Narsistik idealine ihanet ettiği için Putin cezayı hak ediyor. Trump’ın intikamı alınmalı. Şimdilik bunu retorik bir şekilde yapıyor, işgal altındaki Ukrayna topraklarının gelecekte kurtarılacağı ve “belki başka bir şey” hakkında saldırgan ifadeler kullanıyor. Hangi pratik adımların atılacağı ise henüz belli değil. İlişkilerinin dinamiği veya daha doğrusu Amerikan liderinin Rus lidere karşı tavrı doğru tahmin edilirse, eski dokunaklı “kankalığa” geri dönmek imkânsız, ancak Putin’in kaybedileni geri getirmeye çalışması mümkün.

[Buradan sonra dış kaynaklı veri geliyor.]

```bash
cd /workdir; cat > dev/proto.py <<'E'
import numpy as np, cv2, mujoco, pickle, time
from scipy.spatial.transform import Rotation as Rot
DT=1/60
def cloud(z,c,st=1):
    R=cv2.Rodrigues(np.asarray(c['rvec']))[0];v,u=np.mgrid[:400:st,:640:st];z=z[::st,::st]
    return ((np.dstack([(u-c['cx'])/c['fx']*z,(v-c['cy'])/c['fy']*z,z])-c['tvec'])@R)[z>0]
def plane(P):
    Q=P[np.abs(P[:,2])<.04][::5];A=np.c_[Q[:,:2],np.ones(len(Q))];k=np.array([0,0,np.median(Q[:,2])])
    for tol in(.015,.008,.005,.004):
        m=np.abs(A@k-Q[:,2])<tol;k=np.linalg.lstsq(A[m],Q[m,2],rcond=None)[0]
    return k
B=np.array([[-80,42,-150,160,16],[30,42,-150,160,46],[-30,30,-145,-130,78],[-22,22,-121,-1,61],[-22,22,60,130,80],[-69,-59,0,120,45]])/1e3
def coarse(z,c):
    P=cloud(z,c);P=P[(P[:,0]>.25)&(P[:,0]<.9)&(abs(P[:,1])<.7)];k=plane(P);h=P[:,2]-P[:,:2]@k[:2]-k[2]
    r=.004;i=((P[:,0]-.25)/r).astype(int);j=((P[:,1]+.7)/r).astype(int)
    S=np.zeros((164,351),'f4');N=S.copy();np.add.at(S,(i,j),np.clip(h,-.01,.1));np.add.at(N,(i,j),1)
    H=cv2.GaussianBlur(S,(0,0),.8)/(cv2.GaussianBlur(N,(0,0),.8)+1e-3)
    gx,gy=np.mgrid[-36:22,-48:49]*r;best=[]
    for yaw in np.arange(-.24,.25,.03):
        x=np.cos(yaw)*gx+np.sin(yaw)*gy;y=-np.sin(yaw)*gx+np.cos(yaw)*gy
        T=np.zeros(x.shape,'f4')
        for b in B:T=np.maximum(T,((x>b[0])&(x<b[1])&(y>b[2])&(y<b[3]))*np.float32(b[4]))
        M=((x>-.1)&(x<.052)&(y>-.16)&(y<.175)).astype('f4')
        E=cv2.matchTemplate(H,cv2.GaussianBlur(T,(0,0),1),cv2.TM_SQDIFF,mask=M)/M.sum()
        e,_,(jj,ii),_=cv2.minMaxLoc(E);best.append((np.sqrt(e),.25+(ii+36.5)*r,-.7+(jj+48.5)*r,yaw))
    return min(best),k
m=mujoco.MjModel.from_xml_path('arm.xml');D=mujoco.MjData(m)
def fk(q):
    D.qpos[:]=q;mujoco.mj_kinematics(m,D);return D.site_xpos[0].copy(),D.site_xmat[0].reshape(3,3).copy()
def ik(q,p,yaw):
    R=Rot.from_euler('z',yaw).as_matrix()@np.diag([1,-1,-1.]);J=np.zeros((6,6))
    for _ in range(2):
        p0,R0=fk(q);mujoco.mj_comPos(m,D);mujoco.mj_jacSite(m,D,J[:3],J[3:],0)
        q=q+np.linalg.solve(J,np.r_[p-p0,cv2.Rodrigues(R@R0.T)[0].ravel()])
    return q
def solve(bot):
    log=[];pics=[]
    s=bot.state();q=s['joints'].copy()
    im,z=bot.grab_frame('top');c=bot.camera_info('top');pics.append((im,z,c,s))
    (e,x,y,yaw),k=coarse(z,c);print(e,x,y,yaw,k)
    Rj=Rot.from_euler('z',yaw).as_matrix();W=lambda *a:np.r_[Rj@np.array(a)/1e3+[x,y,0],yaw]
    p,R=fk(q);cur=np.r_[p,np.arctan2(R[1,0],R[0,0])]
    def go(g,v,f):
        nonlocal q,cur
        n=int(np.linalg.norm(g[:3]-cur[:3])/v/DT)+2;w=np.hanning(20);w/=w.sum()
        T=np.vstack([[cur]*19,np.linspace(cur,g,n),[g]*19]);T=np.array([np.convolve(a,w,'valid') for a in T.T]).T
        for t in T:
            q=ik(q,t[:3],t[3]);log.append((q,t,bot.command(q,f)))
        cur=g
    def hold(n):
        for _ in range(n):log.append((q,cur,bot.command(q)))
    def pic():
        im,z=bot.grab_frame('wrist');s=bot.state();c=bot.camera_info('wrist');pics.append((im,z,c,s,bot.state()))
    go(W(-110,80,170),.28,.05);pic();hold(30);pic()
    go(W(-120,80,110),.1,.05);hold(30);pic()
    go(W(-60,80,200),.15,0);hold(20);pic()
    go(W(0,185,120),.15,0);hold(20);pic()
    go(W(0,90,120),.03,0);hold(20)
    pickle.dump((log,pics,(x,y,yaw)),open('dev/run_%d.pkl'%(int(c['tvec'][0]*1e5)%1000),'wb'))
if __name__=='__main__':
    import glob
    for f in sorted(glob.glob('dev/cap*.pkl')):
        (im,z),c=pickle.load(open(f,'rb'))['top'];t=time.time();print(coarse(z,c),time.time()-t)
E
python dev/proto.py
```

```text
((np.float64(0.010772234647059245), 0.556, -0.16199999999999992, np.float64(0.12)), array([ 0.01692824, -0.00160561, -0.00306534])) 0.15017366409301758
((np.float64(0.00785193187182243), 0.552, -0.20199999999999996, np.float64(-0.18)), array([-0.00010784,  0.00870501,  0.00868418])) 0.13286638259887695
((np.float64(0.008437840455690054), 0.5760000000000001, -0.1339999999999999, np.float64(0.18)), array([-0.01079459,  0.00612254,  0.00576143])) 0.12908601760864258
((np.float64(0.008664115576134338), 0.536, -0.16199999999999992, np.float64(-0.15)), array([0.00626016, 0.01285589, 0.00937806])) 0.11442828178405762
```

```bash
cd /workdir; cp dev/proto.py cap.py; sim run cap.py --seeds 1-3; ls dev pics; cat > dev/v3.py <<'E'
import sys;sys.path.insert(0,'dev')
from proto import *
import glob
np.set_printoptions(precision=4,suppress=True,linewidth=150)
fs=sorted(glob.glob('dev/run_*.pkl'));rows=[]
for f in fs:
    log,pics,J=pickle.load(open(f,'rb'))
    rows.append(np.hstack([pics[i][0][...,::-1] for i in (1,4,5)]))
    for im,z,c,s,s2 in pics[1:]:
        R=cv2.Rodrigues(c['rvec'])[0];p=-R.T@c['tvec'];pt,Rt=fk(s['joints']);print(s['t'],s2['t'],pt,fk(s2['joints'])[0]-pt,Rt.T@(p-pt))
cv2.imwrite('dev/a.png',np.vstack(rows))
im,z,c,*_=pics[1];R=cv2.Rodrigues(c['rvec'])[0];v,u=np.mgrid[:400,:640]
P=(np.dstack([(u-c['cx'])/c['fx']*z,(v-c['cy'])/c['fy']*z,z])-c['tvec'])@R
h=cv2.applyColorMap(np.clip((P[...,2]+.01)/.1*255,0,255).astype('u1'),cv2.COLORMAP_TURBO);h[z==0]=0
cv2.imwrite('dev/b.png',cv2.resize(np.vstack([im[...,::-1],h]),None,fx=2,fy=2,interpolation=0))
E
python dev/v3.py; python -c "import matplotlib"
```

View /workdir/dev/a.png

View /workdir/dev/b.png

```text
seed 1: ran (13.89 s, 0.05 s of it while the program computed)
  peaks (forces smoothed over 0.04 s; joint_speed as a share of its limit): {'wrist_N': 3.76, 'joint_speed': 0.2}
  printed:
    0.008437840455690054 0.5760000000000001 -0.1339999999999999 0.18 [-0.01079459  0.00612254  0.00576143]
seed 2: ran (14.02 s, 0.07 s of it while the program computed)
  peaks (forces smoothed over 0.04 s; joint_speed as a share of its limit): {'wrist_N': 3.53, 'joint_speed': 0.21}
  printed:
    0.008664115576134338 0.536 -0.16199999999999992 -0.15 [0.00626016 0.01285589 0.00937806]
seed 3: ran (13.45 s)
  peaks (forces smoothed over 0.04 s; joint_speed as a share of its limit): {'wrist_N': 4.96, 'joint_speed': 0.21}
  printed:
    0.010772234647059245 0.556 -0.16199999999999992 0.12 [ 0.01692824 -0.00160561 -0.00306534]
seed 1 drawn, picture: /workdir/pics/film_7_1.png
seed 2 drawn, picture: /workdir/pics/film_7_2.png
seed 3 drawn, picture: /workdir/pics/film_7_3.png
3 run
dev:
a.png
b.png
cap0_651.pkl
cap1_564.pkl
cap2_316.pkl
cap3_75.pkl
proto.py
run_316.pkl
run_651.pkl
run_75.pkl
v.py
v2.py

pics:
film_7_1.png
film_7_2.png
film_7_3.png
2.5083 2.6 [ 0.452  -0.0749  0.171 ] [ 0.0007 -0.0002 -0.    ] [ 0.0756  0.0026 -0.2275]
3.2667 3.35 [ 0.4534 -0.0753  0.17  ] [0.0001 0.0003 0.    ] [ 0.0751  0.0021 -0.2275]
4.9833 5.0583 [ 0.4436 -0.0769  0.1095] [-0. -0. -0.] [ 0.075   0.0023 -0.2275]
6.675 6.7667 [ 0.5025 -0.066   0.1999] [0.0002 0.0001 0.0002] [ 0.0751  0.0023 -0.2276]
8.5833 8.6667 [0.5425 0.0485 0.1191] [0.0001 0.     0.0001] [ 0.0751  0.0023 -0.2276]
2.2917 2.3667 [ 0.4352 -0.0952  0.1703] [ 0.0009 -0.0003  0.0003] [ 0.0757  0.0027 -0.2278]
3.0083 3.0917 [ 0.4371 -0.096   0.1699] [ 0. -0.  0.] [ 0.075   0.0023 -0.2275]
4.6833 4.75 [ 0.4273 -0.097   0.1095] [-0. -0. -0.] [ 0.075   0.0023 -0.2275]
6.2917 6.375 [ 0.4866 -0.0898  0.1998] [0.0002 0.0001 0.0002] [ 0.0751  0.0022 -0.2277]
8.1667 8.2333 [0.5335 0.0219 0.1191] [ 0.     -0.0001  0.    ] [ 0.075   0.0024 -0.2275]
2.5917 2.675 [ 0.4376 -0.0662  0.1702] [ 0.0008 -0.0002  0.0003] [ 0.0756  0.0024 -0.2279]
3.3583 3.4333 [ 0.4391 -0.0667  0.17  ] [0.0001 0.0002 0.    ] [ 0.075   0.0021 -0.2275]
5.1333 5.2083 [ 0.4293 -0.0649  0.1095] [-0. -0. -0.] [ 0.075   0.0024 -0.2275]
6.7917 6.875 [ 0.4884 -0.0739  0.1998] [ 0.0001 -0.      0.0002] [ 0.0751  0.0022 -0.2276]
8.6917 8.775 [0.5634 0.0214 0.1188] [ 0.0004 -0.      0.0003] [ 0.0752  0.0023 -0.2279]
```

28 Şubat’ı başlangıç ​​​​noktamız olarak alırsak, Zelenski’nin Putin’e güvenmenin kendine saygısızlık etmek anlamına geldiğini açıklamasının ardından Ukrayna heyetinin Beyaz Saray’dan neredeyse kovulduğu gün, Amerikan başkanının mevcut beyan ettiği tutum, Ukrayna ile Batılı müttefikleri arasında Trump konusunda devam eden mücadelede olağanüstü bir başarı gibi görünüyor. Ukrayna ve Batı diplomasisinin muazzam çabalarına ve Beyaz Saray’ın maiyetindeki doğru kişilere gereken saygı ve dikkati göstermekle birlikte, buradaki asıl övgü Vladimir Putin’in kendisine aittir. Fırsatı değerlendirip, büyülenen Amerikan başkanına uyum sağlayamaması ve daha iyi bir sonuç arayışıyla bir anlaşma teklifini reddetmesi, belki de Ukrayna’da askeri bir maceraya atılma kararından bu yana yaptığı en büyük hatadır. Şans ona bir koz verdi: Trump. Heyecanı yüzünden bunu değerlendiremedi. Kaderin armağanları büyük olasılıkla burada sona erdi.